Hong Kong teen forms new political party

Pro-democracy student leader Joshua Wong Joshua Wong at  a press conference to introduce their new pro-democracy political party called Demosisto in Hong Kong. (Anthony Wallace, FP)
Pro-democracy student leader Joshua Wong Joshua Wong at a press conference to introduce their new pro-democracy political party called Demosisto in Hong Kong. (Anthony Wallace, FP)

Hong Kong - Hong Kong teen activist Joshua Wong on Sunday unveiled a new political party that plans to field candidates in upcoming elections, marking the next step in the pro-democracy movement's evolution in the southern Chinese city.

Wong and several other young activists who led pro-democracy protests that gripped Hong Kong for 79 days in late 2014 said their new party is called Demosisto.

The teenager was the most visible face of the street protests, in which young activists occupied major thoroughfares of the semi-autonomous Chinese region to protest Beijing's plan to restrict elections. While the protests fizzled out after Hong Kong's Beijing-backed leader refused to make any concessions, they also spawned a new wave of groups with more radical views, including advocating independence from China.

Wong is the group's secretary-general, although at 19 years old he is two years too young to run for a seat in citywide elections for the Legislative Council set for September.

Last month, he announced he was dissolving Scholarism, a protest group he helped found, in order to concentrate on the new party. Scholarism, which comprised mostly high schoolers, was at the forefront of the 2014 protests.
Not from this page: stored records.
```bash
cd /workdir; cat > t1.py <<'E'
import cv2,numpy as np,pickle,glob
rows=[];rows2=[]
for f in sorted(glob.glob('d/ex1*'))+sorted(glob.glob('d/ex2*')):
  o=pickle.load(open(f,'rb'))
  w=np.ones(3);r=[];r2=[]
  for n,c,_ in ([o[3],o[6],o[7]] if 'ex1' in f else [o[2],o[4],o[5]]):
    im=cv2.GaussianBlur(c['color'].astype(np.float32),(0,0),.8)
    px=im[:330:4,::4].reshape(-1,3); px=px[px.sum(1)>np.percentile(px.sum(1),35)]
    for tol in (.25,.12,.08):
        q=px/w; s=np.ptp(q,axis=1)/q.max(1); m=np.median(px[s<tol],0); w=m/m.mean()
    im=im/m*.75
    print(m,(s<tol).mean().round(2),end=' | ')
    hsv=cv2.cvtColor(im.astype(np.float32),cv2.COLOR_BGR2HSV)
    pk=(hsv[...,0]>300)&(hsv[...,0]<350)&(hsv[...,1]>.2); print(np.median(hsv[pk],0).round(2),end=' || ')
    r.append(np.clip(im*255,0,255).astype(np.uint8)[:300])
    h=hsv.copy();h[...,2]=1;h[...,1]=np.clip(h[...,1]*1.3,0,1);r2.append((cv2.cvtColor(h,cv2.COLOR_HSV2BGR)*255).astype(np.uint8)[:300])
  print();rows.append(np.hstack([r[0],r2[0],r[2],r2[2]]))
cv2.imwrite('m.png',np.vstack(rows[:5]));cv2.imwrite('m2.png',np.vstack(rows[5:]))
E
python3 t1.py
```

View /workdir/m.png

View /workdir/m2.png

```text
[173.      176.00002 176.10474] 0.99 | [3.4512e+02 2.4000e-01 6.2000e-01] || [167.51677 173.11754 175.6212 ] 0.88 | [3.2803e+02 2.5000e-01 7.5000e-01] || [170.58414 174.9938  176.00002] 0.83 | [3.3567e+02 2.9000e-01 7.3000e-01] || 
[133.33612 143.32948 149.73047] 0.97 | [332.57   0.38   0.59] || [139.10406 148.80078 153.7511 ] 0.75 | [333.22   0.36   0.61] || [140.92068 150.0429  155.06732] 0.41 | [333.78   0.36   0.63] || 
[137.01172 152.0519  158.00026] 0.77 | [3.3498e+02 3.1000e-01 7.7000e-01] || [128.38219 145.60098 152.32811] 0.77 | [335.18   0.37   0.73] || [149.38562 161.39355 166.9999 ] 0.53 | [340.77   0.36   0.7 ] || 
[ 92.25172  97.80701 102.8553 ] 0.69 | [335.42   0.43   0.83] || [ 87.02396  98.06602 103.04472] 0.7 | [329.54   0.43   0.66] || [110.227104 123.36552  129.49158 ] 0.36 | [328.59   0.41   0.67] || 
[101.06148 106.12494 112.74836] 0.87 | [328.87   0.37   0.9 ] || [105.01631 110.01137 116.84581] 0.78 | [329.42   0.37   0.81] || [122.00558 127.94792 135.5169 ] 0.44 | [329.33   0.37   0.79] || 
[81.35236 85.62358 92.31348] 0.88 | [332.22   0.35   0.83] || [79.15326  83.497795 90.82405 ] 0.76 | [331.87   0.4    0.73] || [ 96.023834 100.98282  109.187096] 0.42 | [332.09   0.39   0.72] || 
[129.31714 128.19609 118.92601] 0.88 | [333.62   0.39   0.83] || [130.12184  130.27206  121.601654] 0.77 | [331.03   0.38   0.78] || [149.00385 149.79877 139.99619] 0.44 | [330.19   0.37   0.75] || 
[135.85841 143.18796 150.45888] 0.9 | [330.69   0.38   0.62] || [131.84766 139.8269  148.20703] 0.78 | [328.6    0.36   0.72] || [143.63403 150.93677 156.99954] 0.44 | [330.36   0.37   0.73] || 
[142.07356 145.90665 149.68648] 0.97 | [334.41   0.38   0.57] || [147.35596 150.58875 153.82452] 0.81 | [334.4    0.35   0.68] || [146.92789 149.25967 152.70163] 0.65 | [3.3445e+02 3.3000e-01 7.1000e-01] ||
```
Demosisto's chair, Nathan Law, said he and two other members of the group are considering contesting seats in the election, which will pit pro-Beijing parties against pro-democracy groups.

Wong said Demosisto's long-term goal is to hold a referendum in a decade to decide whether Hong Kong should have self-determination for its future after 2047, when a 50-year transition period following its handover from Britain to China ends.

"We know we can't achieve self-determination in one single step, so we propose a 10-year timetable for the plan," Wong said, adding that the party would lobby for international support for its cause. "We hope to decide our second future through a universal referendum."